The live SUSHI price today is $0.71 as of 7/27/2024, with a 24-hour trading volume of $5,920,447.

SUSHI's price is up 1.99% in the last 24 hours.

Currently, SUSHI ranks 226 out of 40450 coins according to CryptoMarketCap.

SUSHI has a live market cap of $197,594,670, a circulating supply of 277,796,025 SUSHI coins and a maximum supply of 893,891 SUSHI coins.

Want to find the best place to buy SUSHI at the current price?

The top cryptocurrency exchanges for buying and selling SUSHI coins are currently Binance, Bitget, OKX, Coinbase Pro, DigiFinex. You can find other markets listed on our crypto exchanges page.

What is SushiSwap (SUSHI)?

SushiSwap, or “Sushi” as the protocol is being rebranded, is a platform that brings together a range of decentralized markets and instruments.

It is a community-governed, decentralized ecosystem that includes suitably sushi-themed products such as decentralized exchange and lending, yield instruments, an auction platform, and an AMM framework.

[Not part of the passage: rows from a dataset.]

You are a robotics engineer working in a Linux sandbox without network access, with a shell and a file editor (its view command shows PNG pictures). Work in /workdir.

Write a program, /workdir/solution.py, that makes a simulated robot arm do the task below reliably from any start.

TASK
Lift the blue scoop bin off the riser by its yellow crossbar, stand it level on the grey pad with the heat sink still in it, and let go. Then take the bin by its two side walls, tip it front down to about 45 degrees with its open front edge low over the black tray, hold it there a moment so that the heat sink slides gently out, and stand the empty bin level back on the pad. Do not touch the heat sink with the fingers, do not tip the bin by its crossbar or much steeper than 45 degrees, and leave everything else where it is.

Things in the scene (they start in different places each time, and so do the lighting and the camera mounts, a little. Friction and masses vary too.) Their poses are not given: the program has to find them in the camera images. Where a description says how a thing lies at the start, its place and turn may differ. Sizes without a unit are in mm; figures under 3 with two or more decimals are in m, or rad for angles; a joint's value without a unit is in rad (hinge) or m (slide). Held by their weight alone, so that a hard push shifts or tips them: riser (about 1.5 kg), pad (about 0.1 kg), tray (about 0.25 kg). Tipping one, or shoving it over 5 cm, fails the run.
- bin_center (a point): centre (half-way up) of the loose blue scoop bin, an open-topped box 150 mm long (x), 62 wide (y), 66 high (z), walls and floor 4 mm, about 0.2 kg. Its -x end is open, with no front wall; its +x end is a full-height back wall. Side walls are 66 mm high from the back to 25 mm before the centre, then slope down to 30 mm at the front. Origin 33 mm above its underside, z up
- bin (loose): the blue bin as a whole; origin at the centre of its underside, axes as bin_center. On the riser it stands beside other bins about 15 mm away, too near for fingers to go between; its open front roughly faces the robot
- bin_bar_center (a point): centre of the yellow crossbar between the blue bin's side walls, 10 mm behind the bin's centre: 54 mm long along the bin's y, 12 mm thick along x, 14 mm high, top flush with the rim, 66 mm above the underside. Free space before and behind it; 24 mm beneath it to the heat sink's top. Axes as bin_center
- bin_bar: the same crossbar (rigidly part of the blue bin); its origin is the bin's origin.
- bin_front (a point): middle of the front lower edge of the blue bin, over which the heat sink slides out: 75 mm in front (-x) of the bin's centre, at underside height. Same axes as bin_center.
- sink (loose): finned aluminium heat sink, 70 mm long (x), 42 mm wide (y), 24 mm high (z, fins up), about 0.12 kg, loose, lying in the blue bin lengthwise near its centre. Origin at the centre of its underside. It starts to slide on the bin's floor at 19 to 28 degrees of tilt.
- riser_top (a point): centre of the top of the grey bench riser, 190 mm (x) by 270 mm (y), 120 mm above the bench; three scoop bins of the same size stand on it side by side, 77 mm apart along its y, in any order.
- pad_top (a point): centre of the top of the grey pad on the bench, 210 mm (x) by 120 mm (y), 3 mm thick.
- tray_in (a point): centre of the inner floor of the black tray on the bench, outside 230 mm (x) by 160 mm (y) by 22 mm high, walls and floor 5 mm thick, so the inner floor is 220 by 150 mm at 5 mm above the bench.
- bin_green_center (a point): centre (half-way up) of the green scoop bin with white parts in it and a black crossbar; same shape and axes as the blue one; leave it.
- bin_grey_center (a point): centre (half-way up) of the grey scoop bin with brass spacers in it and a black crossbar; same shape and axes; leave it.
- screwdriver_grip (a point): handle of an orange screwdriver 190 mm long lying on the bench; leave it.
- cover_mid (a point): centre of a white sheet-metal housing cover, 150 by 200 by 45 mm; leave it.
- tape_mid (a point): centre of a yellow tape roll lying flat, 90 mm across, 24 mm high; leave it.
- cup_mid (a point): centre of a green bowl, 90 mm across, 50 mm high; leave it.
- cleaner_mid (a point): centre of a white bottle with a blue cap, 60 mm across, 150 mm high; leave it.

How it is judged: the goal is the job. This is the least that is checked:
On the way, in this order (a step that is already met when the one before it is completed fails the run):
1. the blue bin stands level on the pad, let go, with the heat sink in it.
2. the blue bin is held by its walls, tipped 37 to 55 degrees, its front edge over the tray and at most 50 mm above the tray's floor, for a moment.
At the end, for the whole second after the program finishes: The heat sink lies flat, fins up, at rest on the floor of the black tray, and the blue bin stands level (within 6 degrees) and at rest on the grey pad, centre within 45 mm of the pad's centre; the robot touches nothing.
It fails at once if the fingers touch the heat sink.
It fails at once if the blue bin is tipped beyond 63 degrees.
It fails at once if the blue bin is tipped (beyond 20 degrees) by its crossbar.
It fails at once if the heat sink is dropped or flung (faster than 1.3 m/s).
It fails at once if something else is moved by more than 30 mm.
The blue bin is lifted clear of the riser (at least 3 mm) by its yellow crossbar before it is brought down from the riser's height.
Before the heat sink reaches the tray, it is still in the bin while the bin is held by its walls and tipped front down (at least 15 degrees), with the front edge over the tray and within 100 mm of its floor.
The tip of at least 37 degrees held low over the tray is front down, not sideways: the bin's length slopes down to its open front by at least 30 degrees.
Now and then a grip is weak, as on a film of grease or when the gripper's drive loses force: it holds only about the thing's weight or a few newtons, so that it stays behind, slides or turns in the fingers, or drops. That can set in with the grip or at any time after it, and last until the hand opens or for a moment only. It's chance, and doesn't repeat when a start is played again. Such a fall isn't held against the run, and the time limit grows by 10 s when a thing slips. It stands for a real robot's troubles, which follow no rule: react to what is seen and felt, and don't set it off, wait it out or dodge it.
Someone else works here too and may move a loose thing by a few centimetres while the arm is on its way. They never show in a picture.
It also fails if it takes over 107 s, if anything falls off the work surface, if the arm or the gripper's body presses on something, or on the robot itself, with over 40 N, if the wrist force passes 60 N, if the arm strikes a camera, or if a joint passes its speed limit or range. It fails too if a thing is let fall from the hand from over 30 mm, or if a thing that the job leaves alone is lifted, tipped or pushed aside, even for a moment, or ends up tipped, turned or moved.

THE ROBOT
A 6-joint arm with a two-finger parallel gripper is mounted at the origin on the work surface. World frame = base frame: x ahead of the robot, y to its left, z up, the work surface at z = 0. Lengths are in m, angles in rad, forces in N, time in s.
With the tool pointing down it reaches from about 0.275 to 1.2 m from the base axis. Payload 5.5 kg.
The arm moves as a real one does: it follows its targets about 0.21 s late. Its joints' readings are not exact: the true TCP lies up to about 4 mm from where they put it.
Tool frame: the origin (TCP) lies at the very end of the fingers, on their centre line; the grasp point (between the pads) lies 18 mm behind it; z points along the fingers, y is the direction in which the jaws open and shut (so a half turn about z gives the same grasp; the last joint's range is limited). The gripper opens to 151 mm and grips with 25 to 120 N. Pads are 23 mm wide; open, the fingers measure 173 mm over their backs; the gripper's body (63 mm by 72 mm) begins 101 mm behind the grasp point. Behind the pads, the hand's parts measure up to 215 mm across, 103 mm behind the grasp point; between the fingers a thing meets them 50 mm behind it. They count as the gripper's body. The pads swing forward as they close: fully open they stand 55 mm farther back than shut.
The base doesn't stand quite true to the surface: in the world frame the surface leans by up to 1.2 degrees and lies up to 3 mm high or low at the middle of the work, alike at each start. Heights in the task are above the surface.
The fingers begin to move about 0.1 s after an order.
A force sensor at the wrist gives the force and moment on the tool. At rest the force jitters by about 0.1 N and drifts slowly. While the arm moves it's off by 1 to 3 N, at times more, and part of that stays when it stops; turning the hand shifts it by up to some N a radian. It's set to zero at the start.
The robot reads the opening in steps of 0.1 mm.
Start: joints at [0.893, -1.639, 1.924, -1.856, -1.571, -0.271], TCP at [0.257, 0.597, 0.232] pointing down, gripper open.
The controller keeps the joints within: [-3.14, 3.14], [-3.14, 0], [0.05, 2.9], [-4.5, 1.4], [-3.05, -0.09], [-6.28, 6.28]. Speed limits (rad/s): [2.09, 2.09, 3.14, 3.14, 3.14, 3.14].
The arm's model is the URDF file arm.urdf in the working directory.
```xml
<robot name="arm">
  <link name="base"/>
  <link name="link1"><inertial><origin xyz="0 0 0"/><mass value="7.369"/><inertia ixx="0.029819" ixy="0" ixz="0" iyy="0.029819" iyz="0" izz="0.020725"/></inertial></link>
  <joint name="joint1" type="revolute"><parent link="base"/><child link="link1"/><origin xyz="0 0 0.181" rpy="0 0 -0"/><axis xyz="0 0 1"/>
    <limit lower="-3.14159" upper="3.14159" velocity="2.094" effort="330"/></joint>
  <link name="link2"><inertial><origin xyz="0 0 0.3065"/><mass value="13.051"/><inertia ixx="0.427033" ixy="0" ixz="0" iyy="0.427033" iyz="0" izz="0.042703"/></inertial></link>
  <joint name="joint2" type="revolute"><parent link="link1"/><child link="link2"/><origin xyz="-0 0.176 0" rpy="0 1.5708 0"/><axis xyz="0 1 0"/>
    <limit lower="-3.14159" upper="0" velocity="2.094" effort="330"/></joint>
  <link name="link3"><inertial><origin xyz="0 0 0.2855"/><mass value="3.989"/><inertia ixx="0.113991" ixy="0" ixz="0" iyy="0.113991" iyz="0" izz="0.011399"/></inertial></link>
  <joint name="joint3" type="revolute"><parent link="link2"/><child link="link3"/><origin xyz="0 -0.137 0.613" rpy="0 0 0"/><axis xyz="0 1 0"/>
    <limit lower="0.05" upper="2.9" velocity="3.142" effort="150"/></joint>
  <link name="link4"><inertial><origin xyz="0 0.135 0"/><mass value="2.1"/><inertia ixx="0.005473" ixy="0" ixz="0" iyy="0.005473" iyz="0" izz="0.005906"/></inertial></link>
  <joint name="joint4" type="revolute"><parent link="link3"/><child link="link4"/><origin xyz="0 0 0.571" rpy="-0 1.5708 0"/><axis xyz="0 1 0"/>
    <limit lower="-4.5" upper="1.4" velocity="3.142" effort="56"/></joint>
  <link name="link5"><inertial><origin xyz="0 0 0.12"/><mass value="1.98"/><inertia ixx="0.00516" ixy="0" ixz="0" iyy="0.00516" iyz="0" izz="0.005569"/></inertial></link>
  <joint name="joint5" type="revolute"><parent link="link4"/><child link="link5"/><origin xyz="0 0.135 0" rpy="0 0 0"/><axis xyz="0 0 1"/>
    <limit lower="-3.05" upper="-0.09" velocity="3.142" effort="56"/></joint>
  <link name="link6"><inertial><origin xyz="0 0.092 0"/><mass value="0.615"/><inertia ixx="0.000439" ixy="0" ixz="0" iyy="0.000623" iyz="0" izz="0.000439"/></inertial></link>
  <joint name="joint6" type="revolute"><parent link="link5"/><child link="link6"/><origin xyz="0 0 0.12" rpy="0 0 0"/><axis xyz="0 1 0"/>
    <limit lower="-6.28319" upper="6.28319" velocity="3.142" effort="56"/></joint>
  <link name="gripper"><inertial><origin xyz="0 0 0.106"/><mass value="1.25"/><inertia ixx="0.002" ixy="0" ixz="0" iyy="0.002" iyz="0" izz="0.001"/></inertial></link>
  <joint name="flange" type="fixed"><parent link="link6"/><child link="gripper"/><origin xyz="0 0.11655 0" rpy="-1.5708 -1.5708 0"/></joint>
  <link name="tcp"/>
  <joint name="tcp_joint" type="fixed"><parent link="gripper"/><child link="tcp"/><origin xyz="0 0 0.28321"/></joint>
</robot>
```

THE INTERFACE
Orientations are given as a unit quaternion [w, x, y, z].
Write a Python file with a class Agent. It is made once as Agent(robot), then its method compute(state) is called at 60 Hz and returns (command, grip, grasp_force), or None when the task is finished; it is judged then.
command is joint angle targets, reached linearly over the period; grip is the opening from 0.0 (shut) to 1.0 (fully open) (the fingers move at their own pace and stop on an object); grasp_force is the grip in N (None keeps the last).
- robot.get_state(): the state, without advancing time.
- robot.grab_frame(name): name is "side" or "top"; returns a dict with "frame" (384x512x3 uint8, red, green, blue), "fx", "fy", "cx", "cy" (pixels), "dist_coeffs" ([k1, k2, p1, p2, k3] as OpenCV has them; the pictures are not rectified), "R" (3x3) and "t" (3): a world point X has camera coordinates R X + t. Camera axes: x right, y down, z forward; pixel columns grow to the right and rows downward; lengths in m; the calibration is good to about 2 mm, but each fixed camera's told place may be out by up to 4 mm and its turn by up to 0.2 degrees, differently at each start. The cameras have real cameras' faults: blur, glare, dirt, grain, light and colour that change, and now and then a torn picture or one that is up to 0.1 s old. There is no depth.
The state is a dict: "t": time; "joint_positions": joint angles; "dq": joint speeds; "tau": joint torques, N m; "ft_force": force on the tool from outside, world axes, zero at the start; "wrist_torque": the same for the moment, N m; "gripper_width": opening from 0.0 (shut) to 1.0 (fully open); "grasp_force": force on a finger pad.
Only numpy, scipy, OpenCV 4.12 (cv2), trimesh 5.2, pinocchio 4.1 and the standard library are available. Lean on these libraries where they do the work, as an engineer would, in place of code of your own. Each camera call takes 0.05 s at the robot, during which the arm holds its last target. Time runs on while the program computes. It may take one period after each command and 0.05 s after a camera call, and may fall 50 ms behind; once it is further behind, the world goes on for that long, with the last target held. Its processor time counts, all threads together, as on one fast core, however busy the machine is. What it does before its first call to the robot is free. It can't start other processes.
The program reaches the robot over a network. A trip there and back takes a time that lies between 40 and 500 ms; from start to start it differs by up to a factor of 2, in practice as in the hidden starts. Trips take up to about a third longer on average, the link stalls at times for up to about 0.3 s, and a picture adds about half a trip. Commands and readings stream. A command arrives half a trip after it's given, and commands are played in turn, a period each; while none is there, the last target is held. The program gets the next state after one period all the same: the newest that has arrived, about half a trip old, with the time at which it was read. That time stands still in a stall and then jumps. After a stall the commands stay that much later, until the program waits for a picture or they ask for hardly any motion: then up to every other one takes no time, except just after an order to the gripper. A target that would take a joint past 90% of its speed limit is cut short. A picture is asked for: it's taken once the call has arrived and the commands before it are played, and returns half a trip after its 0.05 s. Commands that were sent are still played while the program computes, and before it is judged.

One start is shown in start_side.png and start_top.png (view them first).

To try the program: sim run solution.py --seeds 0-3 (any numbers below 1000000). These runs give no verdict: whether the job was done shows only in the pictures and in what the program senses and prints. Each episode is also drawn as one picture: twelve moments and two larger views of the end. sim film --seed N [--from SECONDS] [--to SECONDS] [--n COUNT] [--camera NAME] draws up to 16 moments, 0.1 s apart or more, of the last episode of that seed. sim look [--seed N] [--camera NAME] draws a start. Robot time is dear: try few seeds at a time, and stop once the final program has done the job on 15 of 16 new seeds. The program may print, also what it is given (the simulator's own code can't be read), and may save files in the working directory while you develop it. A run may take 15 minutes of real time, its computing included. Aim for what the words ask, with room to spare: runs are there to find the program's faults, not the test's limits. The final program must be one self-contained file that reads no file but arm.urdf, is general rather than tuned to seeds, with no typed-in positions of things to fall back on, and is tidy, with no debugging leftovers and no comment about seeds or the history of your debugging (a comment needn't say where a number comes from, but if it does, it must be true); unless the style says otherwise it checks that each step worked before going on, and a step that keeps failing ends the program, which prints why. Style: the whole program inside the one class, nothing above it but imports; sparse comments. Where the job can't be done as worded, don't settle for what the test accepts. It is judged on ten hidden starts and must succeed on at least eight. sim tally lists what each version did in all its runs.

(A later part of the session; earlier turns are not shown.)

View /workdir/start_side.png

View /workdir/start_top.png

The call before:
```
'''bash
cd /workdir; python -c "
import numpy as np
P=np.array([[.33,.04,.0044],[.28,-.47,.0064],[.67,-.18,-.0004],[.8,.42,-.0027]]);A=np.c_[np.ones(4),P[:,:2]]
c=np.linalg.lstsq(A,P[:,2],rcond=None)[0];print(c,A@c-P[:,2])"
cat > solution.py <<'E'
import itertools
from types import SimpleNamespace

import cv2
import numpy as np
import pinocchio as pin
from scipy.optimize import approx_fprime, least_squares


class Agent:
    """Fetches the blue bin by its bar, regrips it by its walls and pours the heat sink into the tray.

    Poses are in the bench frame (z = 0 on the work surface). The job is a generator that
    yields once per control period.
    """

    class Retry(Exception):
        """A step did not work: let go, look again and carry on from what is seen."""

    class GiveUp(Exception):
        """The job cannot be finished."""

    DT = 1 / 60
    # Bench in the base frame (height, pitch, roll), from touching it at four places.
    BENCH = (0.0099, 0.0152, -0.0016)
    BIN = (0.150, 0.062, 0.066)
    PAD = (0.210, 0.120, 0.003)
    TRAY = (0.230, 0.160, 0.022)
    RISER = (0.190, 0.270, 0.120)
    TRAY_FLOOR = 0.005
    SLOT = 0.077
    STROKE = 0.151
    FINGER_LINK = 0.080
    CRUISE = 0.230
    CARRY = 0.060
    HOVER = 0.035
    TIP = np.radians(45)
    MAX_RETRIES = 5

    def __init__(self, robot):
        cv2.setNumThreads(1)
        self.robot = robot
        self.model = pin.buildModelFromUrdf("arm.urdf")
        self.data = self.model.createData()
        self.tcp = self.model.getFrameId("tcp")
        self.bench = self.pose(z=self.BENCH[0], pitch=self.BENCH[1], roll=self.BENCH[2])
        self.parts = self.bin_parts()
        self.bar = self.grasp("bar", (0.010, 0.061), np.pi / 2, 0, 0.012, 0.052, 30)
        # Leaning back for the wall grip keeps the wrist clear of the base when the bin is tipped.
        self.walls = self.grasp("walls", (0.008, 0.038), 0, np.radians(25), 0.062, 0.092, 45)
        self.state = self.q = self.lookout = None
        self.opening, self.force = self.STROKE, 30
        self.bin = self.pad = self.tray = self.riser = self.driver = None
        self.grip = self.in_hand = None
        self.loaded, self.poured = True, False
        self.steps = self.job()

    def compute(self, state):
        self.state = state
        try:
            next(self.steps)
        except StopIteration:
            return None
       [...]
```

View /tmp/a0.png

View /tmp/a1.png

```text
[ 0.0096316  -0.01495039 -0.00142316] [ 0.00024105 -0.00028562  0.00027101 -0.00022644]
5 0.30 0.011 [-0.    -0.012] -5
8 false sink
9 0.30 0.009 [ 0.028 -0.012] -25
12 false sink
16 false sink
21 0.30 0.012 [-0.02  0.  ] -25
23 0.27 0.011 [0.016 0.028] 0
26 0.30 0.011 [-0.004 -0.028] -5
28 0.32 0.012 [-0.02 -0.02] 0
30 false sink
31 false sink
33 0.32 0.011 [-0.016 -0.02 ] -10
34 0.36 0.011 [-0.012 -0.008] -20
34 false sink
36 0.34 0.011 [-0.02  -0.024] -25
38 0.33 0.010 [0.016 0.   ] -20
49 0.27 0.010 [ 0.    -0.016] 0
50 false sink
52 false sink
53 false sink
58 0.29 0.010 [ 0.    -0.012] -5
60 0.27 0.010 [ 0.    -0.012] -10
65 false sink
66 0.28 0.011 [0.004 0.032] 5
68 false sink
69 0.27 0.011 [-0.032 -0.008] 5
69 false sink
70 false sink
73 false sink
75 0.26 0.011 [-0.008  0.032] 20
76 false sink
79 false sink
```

Sushi is one of the industry’s most storied decentralized finance (DeFi) protocols, and despite its fall from one-time heights, it remains synonymous with all things DeFi.

SushiSwap is a fork of DeFi giant Uniswap, which before SushiSwap’s launch, was the dominant platform in the sphere of decentralized exchanges. At the time, Uniswap gave liquidity providers a share of trading fees but hadn’t yet launched its native UNI token.

When was SushiSwap Launched?

In August 2020, a pseudonymous group led by “Chef Nomi” forked Uniswap, creating the SushiSwap platform. While the theme taken from a popular form of cuisine was a fun gimmick, SushiSwap also included a more tangible set of benefits. Chief among these was the SUSHI token, which allowed providers to keep earning fees even if they stopped providing liquidity.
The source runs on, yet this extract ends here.